Понедельник, 29 марта
Утром за мной зашел Анри Шеффер. Завтракал с ним в его мастерской.
Оттуда зашел за Пьерре в министерство, затем смотрели диораму. Обедал и провел вечер у него. Сонливость и тяжесть.
Вчера, вторник, 30 марта
Утром у себя в мастерской.
Исправление печи заставило меня совершить прогулку в музей. Любовался Пуссеном, затем Веронезе, для чего влез на стремянку.
Попробовал переписать голову умирающего.
Вечером у Пьерре. Хороший вечер, проведенный в интересных разговорах. Вечером, вернувшись домой, получил посланье от Тиффио.
Среда, 31 марта
У Леблона. Возвращался вечером с Дюфреном; он заразил меня своим пылом. Говорили о Веронезе; он тоже изображает страсть.
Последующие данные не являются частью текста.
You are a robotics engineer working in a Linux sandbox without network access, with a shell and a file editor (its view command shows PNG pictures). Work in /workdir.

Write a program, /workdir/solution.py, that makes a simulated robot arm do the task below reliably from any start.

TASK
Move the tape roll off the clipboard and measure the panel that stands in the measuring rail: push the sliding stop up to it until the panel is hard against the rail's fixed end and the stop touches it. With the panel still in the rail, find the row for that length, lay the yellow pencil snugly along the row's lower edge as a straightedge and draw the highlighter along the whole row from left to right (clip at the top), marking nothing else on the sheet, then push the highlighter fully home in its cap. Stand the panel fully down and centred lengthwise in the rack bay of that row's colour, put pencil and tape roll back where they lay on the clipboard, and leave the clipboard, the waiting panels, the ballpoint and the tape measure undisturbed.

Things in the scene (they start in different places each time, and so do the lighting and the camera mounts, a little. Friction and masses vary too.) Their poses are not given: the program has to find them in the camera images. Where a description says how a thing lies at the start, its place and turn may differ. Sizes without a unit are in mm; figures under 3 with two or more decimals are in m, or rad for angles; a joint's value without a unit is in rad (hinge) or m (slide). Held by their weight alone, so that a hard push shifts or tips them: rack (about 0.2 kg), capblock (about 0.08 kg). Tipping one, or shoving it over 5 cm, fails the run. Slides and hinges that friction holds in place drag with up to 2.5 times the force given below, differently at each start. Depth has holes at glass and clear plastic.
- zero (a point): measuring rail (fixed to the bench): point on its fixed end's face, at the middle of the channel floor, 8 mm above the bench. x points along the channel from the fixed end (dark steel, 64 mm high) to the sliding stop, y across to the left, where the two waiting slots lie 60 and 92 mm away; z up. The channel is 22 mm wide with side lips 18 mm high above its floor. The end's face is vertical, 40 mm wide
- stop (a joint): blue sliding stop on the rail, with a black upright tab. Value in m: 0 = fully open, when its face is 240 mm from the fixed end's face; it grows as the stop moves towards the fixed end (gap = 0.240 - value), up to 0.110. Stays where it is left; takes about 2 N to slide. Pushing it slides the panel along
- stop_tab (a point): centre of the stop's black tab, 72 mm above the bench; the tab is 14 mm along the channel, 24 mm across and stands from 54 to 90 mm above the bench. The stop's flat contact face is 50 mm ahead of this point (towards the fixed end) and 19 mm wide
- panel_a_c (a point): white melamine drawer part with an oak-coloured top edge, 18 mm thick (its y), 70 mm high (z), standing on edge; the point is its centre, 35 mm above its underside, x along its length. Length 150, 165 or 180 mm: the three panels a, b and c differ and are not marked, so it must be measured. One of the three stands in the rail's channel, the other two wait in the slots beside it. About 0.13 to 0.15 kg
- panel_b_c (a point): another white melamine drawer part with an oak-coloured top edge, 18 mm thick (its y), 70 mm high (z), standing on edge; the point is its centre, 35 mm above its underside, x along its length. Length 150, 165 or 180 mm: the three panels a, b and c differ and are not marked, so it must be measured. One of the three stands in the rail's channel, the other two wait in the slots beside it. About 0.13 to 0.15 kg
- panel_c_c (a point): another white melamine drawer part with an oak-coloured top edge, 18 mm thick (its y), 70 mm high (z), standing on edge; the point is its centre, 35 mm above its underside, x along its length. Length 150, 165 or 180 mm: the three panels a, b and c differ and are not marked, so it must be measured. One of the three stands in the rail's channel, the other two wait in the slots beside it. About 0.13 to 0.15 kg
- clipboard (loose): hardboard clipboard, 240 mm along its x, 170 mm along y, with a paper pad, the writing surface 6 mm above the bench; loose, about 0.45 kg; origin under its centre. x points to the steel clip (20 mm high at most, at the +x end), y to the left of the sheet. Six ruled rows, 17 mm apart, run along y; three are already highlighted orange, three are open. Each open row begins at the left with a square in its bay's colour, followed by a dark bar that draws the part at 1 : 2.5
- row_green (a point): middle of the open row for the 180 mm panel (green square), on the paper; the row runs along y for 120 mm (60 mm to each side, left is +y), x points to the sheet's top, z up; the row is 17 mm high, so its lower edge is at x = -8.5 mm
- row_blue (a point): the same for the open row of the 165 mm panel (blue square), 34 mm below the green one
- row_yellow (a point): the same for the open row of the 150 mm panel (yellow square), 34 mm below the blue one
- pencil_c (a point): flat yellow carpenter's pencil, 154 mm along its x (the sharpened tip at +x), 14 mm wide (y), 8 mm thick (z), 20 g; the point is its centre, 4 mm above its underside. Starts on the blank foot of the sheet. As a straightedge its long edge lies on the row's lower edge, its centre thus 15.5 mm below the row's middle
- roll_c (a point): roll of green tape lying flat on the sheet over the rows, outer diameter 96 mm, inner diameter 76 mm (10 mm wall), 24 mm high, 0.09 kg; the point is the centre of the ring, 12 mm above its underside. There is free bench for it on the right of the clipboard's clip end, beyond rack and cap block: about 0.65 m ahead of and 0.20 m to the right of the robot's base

Надо мало есть за обедом и работать по вечерам одному. Я думаю, что бывать время от времени в большом свете или просто в свете менее вредно для развития и умственной работы, что бы по этому поводу ни разглагольствовали так называемые артисты, нежели выдерживать их собственные посещения. Все их разговоры донельзя вульгарны; от них надо спасаться в одиночество, но жить следует в воздержании, как Платон. Это — средство сосредоточить свой энтузиазм на чем-либо одном, когда ежеминутно отвлекаешься куда-то в сторону и постоянно нуждаешься в обществе других. Дюфрен безусловно прав: то, что переживаешь наедине с самим собой, остается крепким и непорочным. Как бы ни было велико удовольствие делиться своими переживаниями с другом, надо объяснять слишком много оттенков; может быть, каждый их и чувствует, однако на свой лад, а это ослабляет у каждого впечатление. Раз он мне советует, да я и сам признаю необходимость побывать в Италии одному и жить одному, когда я там устроюсь, начнем теперь же привыкать к этому: отсюда проистекут и другие счастливые перемены. Вернется память, настоящее разумение и порядок...
Дюфрен говорил о Шарле, что в его манере нет настоящей непосредственности; бросается в глаза ловкость и приемы. Подумать об этом.